Pejuang dan Perintis Kemerdekaan
Pada zaman penjajahan, TGKH Muhammad Zainuddin Abdul Madjid juga menjadikan Madrasah NWDI dan NBDI sebagai pusat pergerakan kemerdekaan. Rincinya, tempat menggembleng patriot-patriot bangsa yang siap bertempur melawan dan mengusir penjajah.
Bahkan, secara khusus, TGKH Muhammad Zainuddin Abdul Madjid bersama guru-guru Madrasah NWDI-NBDI membentuk suatu gerakan yang diberi nama Gerakan Al Mujahidin. Gerakan Al Mujahidin ini bergabung dengan gerakan-gerakan rakyat lainnya di Pulau Lombok untuk bersama-sama membela dan mempertahankan kemerdekaan dan keutuhan bangsa Indonesia.
Pada masa pendudukan militer Jepang, TGKH Muhammad Zainuddin Abdul Madjid berkali-kali dipanggil untuk segera menutup dan membubarkan kedua madrasah tersebut. Alasannya, kedua madrasah ini digunakan sebagai tempat menyusun taktik dan strategi untuk menghadapi bangsa penjajah tersebut. Apalagi, kedua madrasah itu dianggap sebagai wadah yang berindikasi bangsa asing karena diajarkannya bahasa Arab.
Namun, berkat kecerdikannya, TGKH Muhammad Zainuddin Abdul Madjid bisa meyakinkan pihak Jepang, sehingga kedua madrasah itu tidak jadi dibubarkan. Penjelasan TGKH Muhammad Zainuddin Abdul Madjid di antaranya bahwa bahasa Arab adalah bahasa Alquran, bahasa Islam, dan bahasa umat Islam, bahasa yang dipakai dalam melaksanakan ibadah. Ibadah umat Islam menjadi rusak kalau tidak menggunakan bahasa Arab.

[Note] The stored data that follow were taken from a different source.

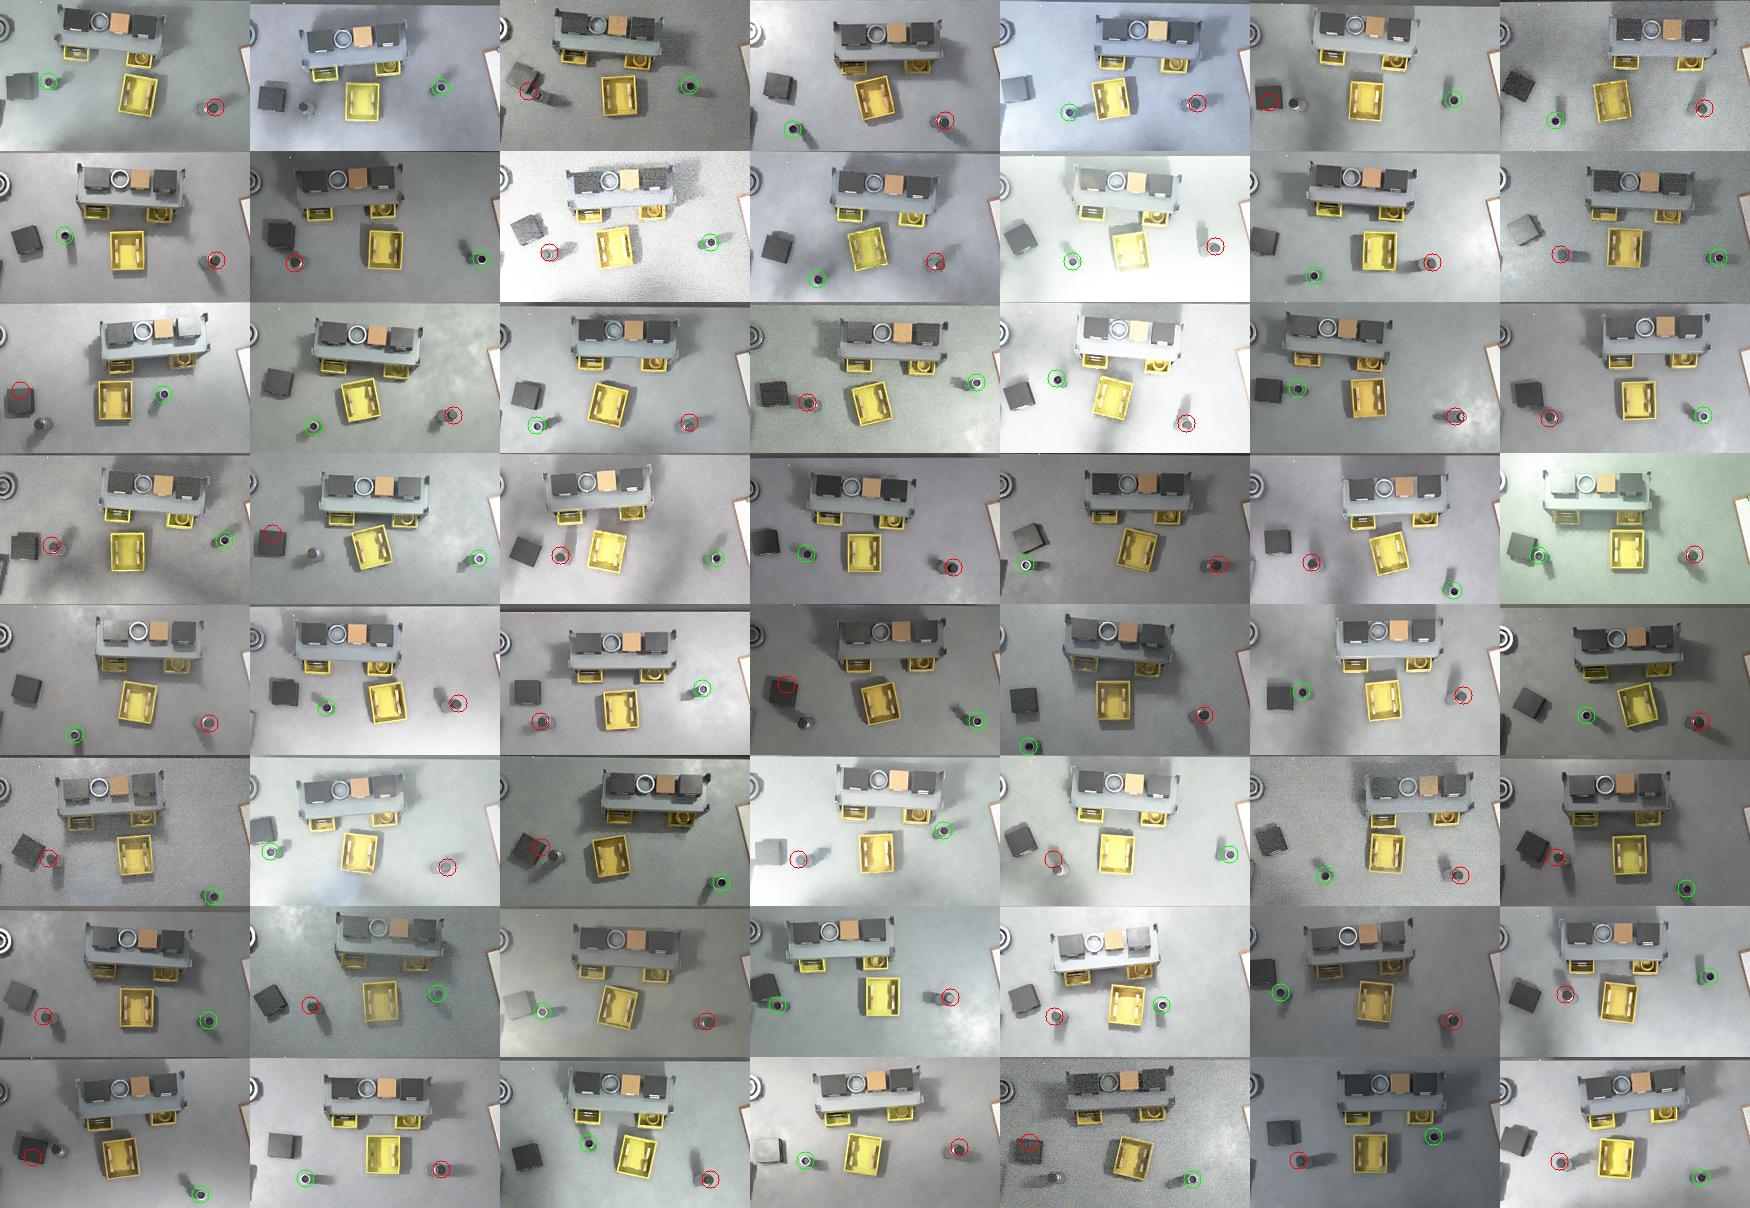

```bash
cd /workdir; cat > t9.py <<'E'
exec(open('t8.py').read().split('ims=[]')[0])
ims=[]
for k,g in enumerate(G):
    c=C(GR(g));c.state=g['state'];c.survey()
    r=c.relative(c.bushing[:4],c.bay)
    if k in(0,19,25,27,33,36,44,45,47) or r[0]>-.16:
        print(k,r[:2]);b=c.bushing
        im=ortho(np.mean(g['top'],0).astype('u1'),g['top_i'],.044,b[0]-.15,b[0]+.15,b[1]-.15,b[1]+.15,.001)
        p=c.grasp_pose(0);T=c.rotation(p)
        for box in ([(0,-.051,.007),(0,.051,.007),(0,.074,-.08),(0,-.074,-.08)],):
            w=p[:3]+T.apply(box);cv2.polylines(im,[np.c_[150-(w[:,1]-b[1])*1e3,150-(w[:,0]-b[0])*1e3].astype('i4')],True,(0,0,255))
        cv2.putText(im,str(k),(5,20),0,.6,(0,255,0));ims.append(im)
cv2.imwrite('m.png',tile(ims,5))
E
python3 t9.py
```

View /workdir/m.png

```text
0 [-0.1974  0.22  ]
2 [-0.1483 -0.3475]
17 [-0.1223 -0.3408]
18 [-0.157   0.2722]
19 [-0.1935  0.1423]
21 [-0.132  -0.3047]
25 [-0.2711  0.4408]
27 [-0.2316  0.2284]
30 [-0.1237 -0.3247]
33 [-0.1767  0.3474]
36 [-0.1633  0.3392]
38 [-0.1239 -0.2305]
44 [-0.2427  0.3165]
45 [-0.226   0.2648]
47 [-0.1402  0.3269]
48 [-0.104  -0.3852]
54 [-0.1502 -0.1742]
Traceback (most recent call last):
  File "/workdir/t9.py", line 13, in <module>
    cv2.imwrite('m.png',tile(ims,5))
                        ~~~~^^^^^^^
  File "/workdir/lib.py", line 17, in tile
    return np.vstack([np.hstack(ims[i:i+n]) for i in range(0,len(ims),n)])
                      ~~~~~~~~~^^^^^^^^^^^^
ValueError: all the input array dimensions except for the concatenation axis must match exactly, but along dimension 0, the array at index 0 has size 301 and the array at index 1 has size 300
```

Pada masa perang mempertahankan kemerdekaan Republik Indonesia, TGKH Muhammad Zainuddin Abdul Madjid mempunyai peranan yang besar di Lombok. Namun, pada 7 Juli 1946, sang ulama kehilangan adik kandungnya. TGH Muhammad Faizal Abdul Majid gugur saat memimpin penyerbuan tangsi pasukan NICA (Pemerintahan Sipil Hindia Belanda pasca-Perang Dunia II) di Selong. Sang adik gugur bersama dua santri NWDI sebagai syuhada.